If the noncustodial parent is not allowing phone calls

Just like a custodial parent cannot prevent phone calls between their child and the other parent, a noncustodial parent cannot unreasonably block parent-child communication either.

If you're worried this will be an issue, ask the court to put provisions in your parenting plan that will help. For instance, your plan could say your child must call you to let you know where they are during visits.

If the noncustodial parent is refusing to answer phone calls from the child, document what's happening. If they're also refusing visits, start tracking your actual parenting time. You can present your records to the court when you ask for a new parenting time order. This information may be used to recalculate the child support you're owed.

Avoiding calls from you about co-parenting may also be an issue. You could try reaching them another way, like through texts or face-to-face. If the avoidance happens repeatedly, bring it up in court or with a parenting coordinator.
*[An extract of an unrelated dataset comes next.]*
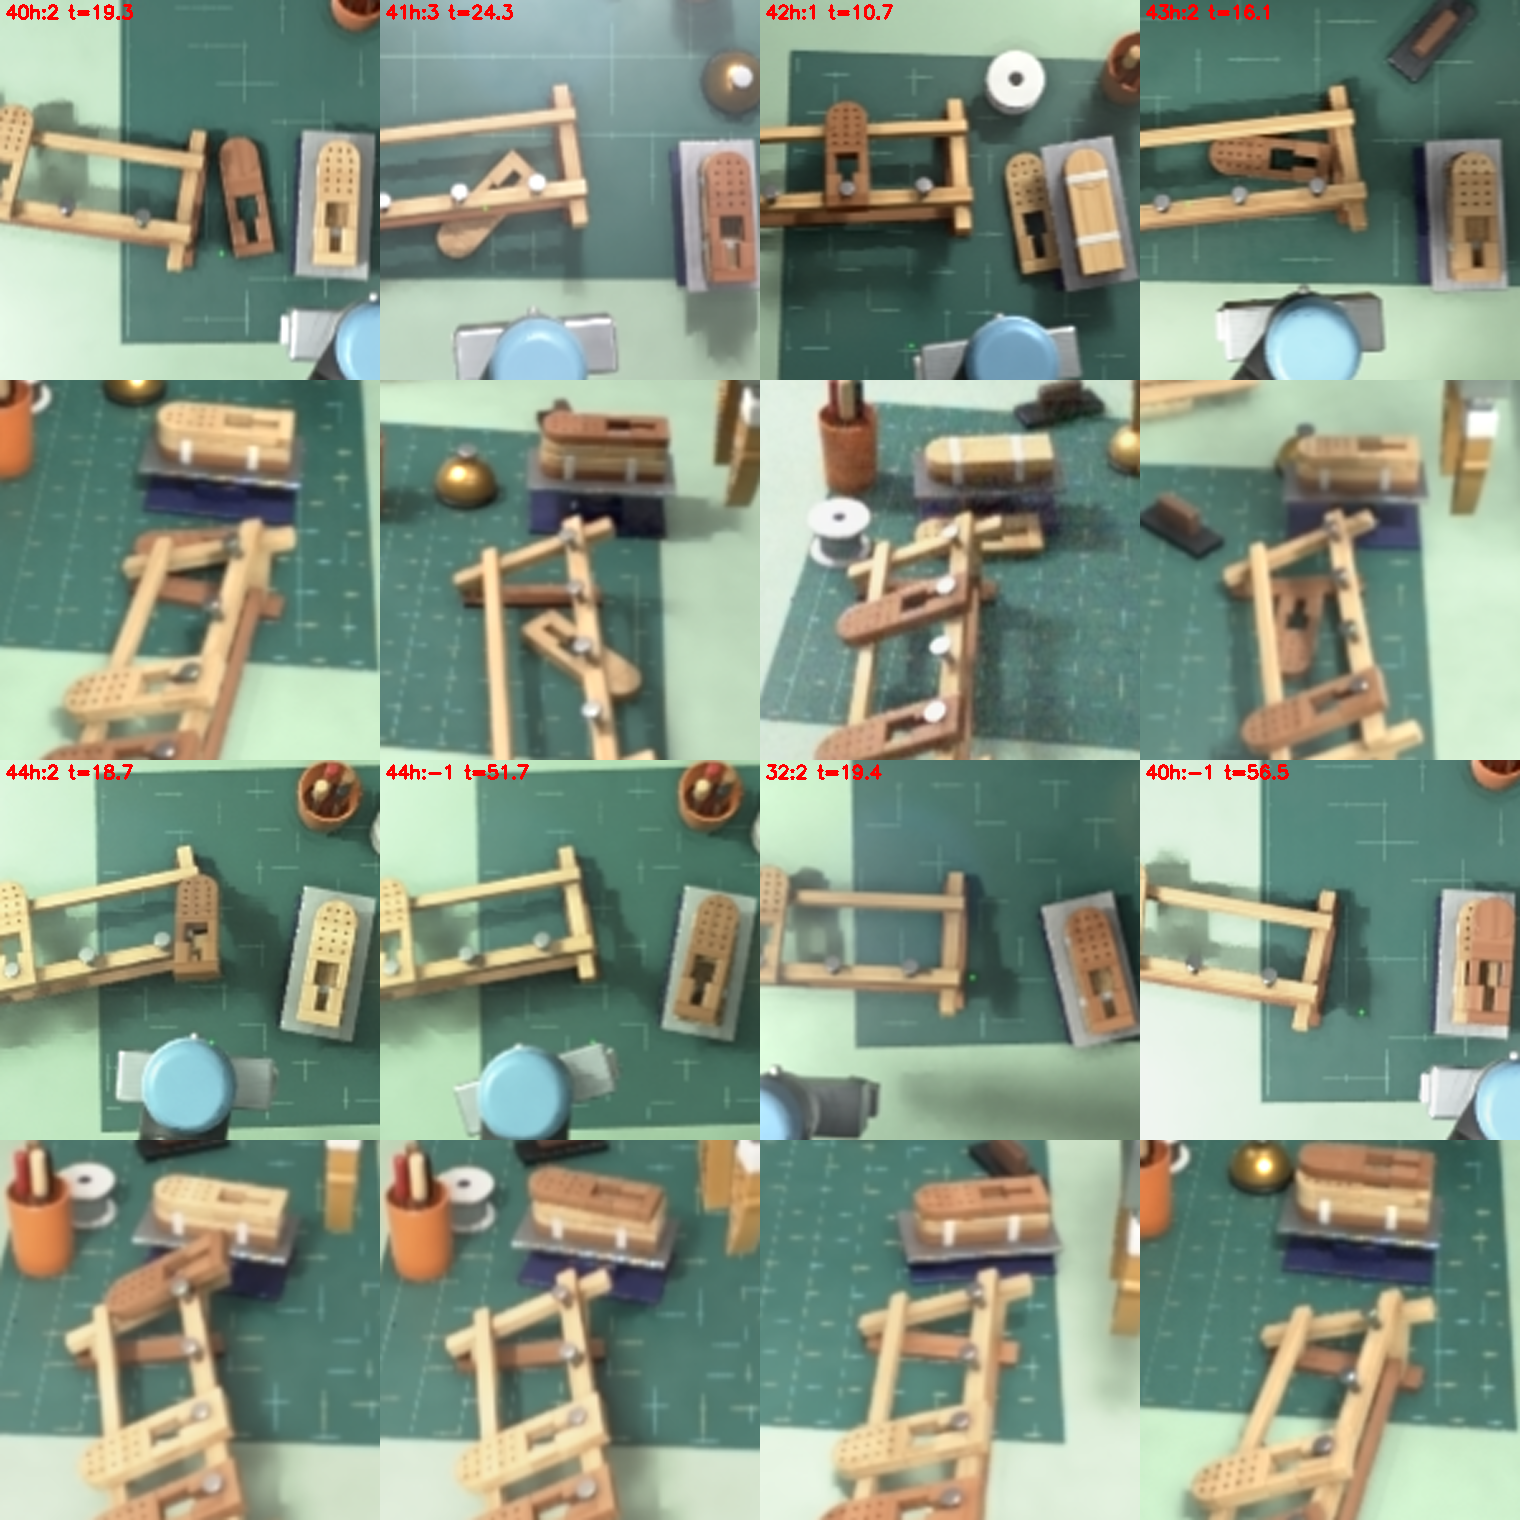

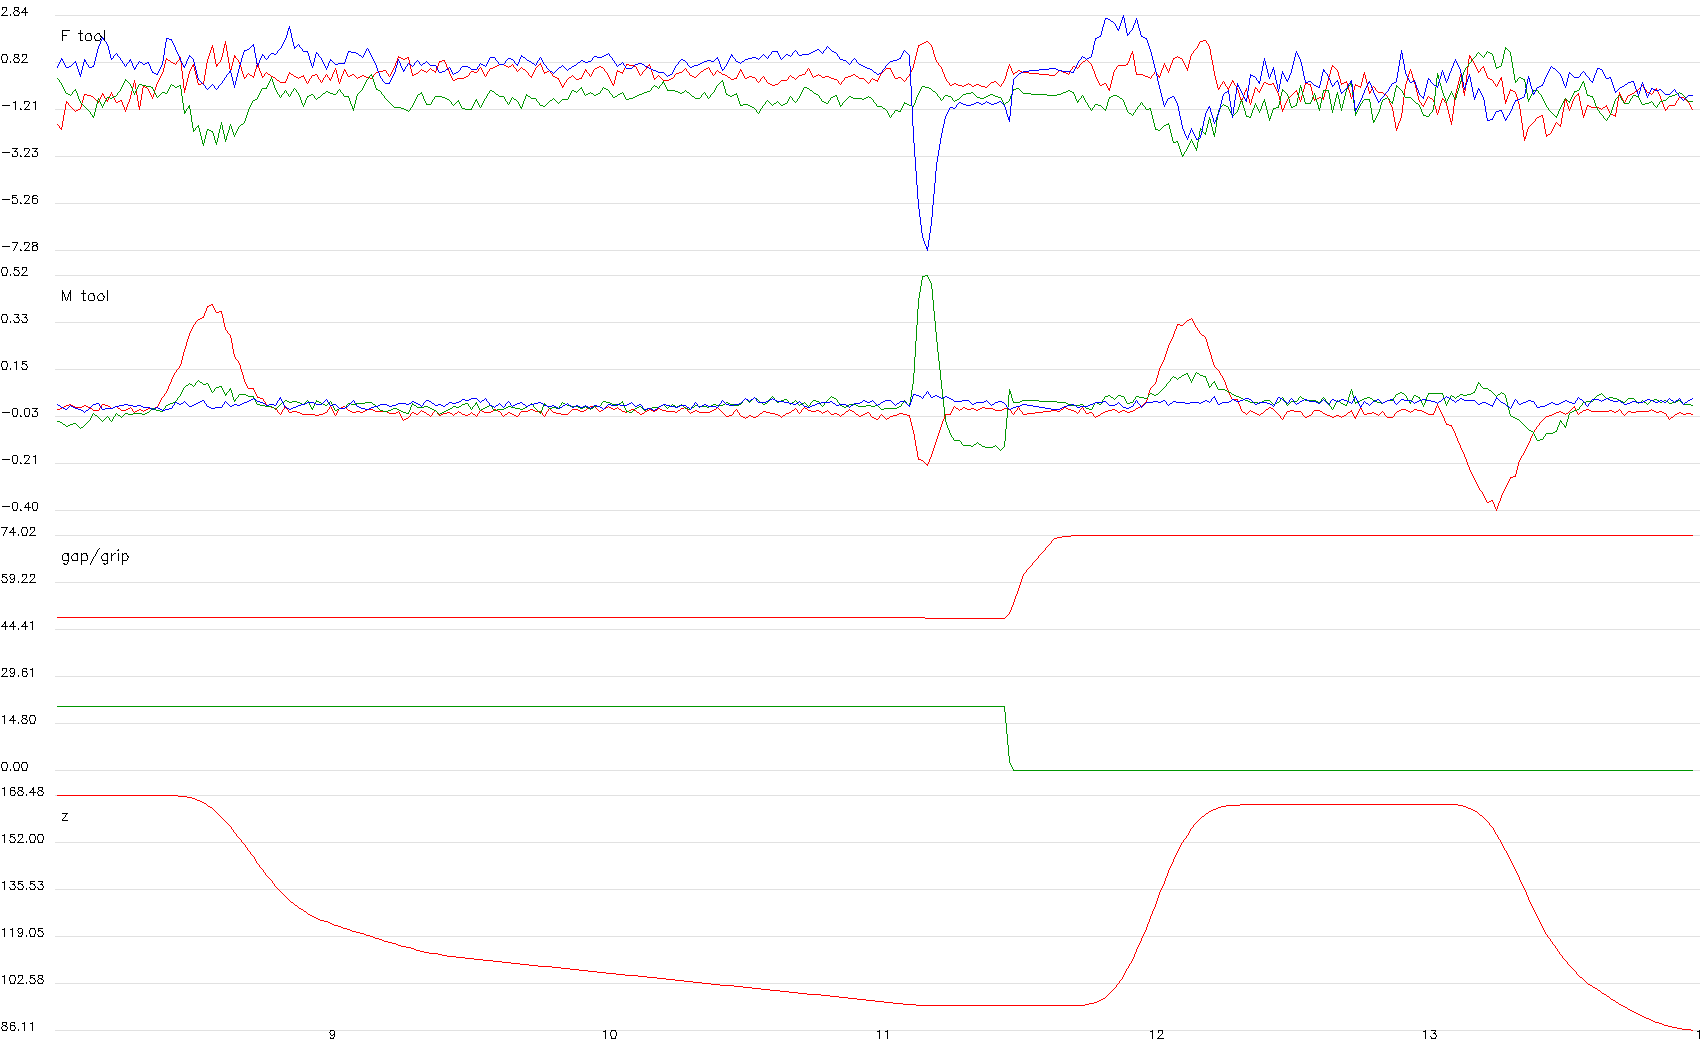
If you're calling the noncustodial parent because they've missed child support payments, keep records. Make sure the support office (or the court) is aware of the missed payments. The appropriate authority can enforce payment.

Denying phone calls to hurt or annoy your ex

Co-parents may have disagreements, but they shouldn't use their child as a way to get back at each other. If they're upset with each other, they should work it out directly. The Custody X Change app has a messaging feature with a hostility monitor to encourage constructive conversations.

Don't play dirty tricks related to child custody. It isn't fair to your child. If one parent repeatedly violates court orders, the other parent could bring them back to court.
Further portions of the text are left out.